Auch jenseits ritt herbei
eigentlich Karl May,
die Zügel in der Hand,
als Old Shatterhand bekannt.

Vom Westen kam geschwind
Old Wabble wie der Wind.
Und hinter Wabble her,
Old Surehand mit Gewehr.

Die Pferde, die man ritt,
berühmt sind sie zu dritt:
Swallow, Iltschi,Hatatitla,
der edle Hengt von „Matta Fatta“.

Mit der Nummer vier, unser lieber Sirr.
Es fehlt jetzt nur Sans Ear.
Der war schon auf dem Weg,
übern Pecos auf nem Steg.

Hier gehn, vom Tode erwacht
durch höhere Macht
Intschu-tschuna und Weiser Vater,
Klehki Petra, frei von Mater.

Und als sie sich erblickten,
kam noch wer angeritten:
Ein Mann, den jeder kennt,
er hieß Old Firehand.

Auf nem Berg, da stand,
allen hier bekannt,
die Tochter Intschu-tschunas,
Nscho-tschi mit vier Yumas.

Das Kleeblatt kam natürlich auch.
So war’s im Wilden Westen Brauch!
Sam Hawkens und der lange Dick,
die brachten auch den William mit.

Selbstverständlich auch dabei
mit viel Humor besondre zwei:
Der lange Davy und der dicke Jemmy
sorgten oft für Remmidemmi.

Eh ich hier noch weiter fortfahr,
erzähl ich von nem andren Paar.
In immer freundschaftlichem Groll,
der Hobble Frank und Tante Droll.

Dort! Santer, dieser Bösewicht!
Er grade mit dem Rollins spricht.
Der ist bei Sonnenuntergang
ein völlig toter Mann.
(Denn Winnetou hat ihn gesehn,
lässt sich die Chance nicht entgehn.)

Tangua, aller Apatschen Feind,
Häuptling und Komantschenfreund
Dem folgt auf Schritt und Tritt,
Sohn Pida in schnellem Ritt.

Wer hat denn hier gespickt?
Na, hast du es erblickt?
Das Buschgespenst ist dort,
plant seinen nächsten Mord.

Martin Baumann und sein Vater,
auf der Jagd nach falschem Pater,
fingen sich den Bär, den „Klotz“,
bei ihnen ist auch Bloddy Fox.

Wo der Fox auch ist,
da ist ja, wie ihr wisst,
der Helmers immer zu,
mit Bärbelchen im Nu.

Apanatschka, Bruder Old Surehands,
fehlte nie bei den Events.
Auch Old Death, persönlich, wie der Tod,
ging zu jedem Treffen, das man bot.

Jetzt taucht noch ein weitrer auf:
Schurke Ölprinz ist in eilgem Lauf.
Hinter ihm die Band der „Geier“,
oh, ich sehs, oweja!

Ja, wer kommt denn da?
Trapper Geierschnabel gar?
Allerdings, ’s ist wahr,
hinter ihm ich Dr.

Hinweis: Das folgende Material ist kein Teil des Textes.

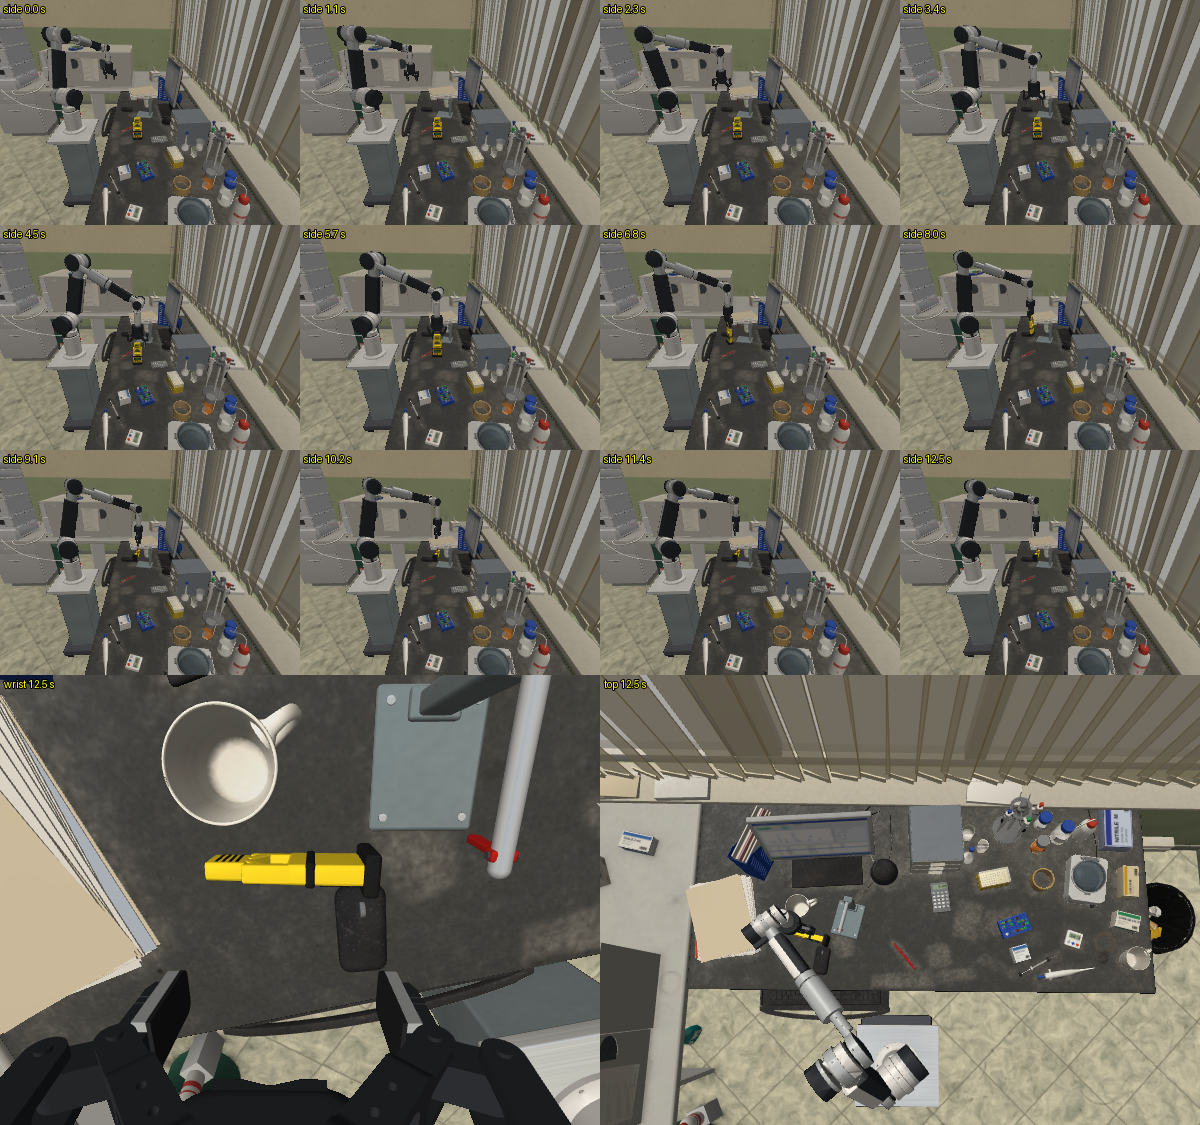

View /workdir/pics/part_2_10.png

Sternau sah.

Es folgt die ganze Hazienda,
Juarez und Karja mit Aztekenschar.
Büffelstirn mit Bärenherz,
nein, das ist kein Scherz!

Das Treffen war am Silbersee,
da wartete schon Wokadeh.
Und wer dann da genau hinsah,
erkannte Harry und Ribanna.

Wie immer nicht sehr hell,
Gangster roter Colonel.
Vom Golde noch besessen,
will „See-Schatz“ nicht vergessen!

Vom Osten her ritt ganz geschwind,
der Halef auf dem Rapphengst Wind.
Der Hadschi mit dem langen Namen
kennt alle seine Ahnen.

Verfolgt vom Schut, dem Wicht.
Der kriegt den Halef nicht!
Denn Rih mit seinem schwarzen Fell
Ist dem bösen Kerl zu schnell.

Mit wehendem Umhang und einem Speer
kam Kara Ben Halef des Weges daher.
Mit Assil, dem Hengste, trabte er an,
Halefs Sohn, ein verwegener Mann.

Mit Äuglein wie ein Reh,
folgte Halefs Frau Hanneh.
Die schönste Frau im Morgenland,
hat ihr Gesicht dem Sohne zugewandt.

Osko und Omar sahen den Schut.
Jetzt gewannen beide Mut.
Denn sie wollten Tschita holen,
die wurde ihnen weggestohlen.

Achmed, der Scheik,
war nicht mehr weit.
Er sah von hinten viele Leute
und erkannte mit Schreck Schuts Meute.

Der Mahdi, der war wirklich dreist!
Vom Sudan weit angereist
nimmt er seine Sklaven mit,
wart, an den Mann bringst du sie nit!

Hier dann noch dazu
hinkte immerzu
der alte Mübarek,
die Krücken im Gepäck.

Da kam noch wer mit Stil.
Ich erkenne Karas Freund Ben Nil.
Und Ben Nil weit voran,
der treue Windhund Dojan.

Haare weiß wie Schnee,
trägt Marah Durimeh.
Auch sie will uns beehren,
ihr Antlitz nicht verwehren.

Schaut, am Horizont erscheint,
ich glaub, jetzt sind sie fast vereint,
der Mir von Dschinnistan
und Abu Seif aus Kurdistan.

Ha! Wen hab ich da gesehn?
Freilich, der blaurote Methusalem!
Auch er ist ein recht wichtger Gast,
fünf Kamele tragen an Geschenken Last.

Zu guter Letzt ist noch dabei
ein andrer Held, der Krüger Bei.
Und damit auch keiner fehlt, ja gell?
our Englishman Emery Bothwell.

Wenn man von England spricht,
da fällt uns rasch noch ein,
na, wer? Sir David,
the Nobleman, very fine!

Auf, Mutter Thick,
macht Euch schick!
Euer Brandy is the best
für vieler unsrer Freunde Fest.

Huch! Wer kommt zur späten Stund?
Hat wohl auch nen trocknen Mund?
Befuhr den ganzen Ozean,
alter Seebär Käpten Kaiman.

Ob wir nun nen Held vergessen ja und nein,
das bleibt sich gleich.
Pitt Holbers, altes Coon, du wirst’s eh nicht sein!
Dick Hammerdull sie alle stets in Ehren weiß.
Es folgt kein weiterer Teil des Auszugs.